Jeon and Hyun [23] developed a theoretical model in order to identify the effects of casino service quality on casino customer satisfaction using 1500 baby boomers. Their results were similar to CARSERV. For instance, they found the following five dimensions of casino service quality: slot machines, table games, non-gaming attributes (e.g., employee service, hotel rooms, and restaurant), winning perception, and promotions and benefits. In addition, they showed that such casino service qualities positively affect casino customer satisfaction. Jeon et al. [24] used the SERVQUAL model in order to find the antecedents and consequences of casino players’ satisfaction. They collected data from 383 casino players and found that four dimensions of SERVQUAL (tangibility, responsiveness, assurance, and empathy) were found to be important predictors of casino players’ satisfaction. In addition, they suggested that casino players’ satisfaction plays a significant role in the formation of brand affect and game spending. Consequently, they stressed that casinos need to focus more on tangible parts (e.g., diverse gaming equipment, comfortable game areas, and attractive physical surroundings) and systematic training programs for enhancing responsiveness, assurance, and empathy.

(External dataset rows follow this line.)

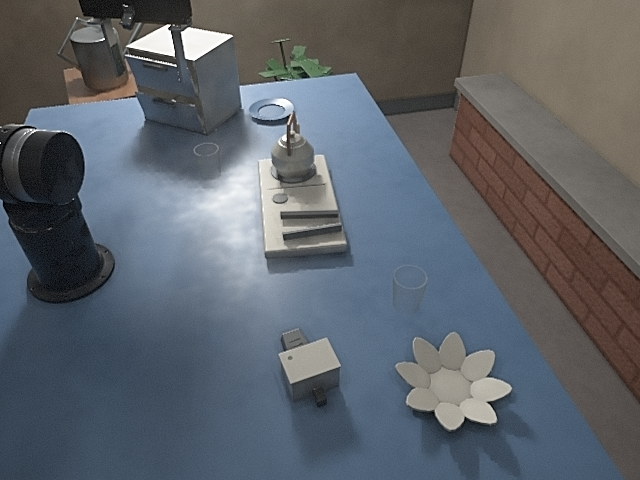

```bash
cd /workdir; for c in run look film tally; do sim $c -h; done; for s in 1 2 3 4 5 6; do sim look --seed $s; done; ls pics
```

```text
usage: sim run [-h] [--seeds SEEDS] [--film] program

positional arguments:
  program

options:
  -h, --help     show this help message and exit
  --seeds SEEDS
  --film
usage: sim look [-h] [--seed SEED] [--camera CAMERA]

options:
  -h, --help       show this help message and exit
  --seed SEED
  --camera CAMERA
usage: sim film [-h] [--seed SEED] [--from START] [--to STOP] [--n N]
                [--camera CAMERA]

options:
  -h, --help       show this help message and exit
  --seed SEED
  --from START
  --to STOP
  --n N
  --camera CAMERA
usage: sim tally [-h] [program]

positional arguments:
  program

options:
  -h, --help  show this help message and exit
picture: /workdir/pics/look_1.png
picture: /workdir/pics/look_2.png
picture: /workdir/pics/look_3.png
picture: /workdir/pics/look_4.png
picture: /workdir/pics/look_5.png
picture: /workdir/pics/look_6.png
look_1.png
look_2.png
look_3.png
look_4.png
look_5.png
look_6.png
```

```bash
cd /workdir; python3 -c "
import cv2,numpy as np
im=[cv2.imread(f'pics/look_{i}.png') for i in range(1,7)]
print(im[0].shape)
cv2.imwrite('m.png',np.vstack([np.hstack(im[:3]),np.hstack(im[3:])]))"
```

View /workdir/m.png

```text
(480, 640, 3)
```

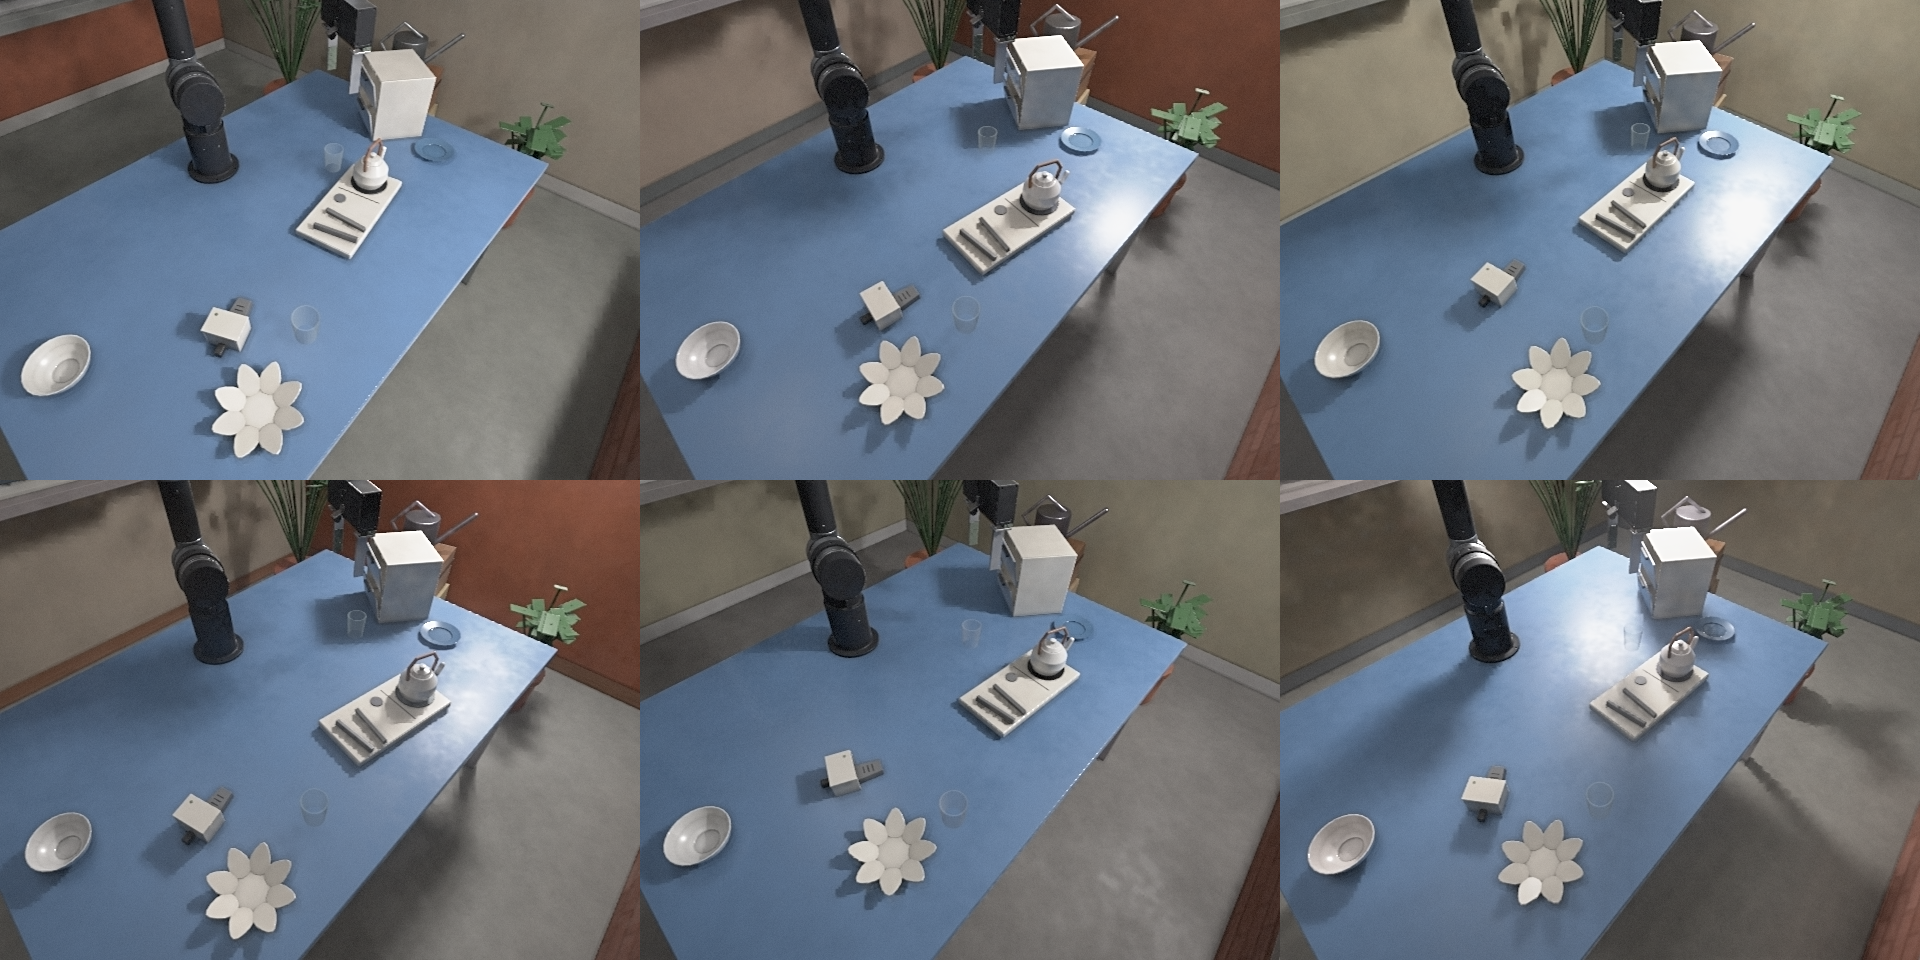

More recently, Hwang et al. [22] tried to investigate the important role of casino dealers during the table games using 224 casino table game players. They suggested that three types of perceived dealer attribute (i.e., expertise, likeability, and customer orientation) help to enhance rapport between players and dealers. In addition, the same authors argued that rapport between players and dealers plays an important role in the formation of satisfaction, commitment, and customer citizenship behavior (i.e., feedback, advocacy, helping, and tolerance), suggesting that it is necessary to provide a well-developed training program for casino dealers in order to form favorable relationships with casino players.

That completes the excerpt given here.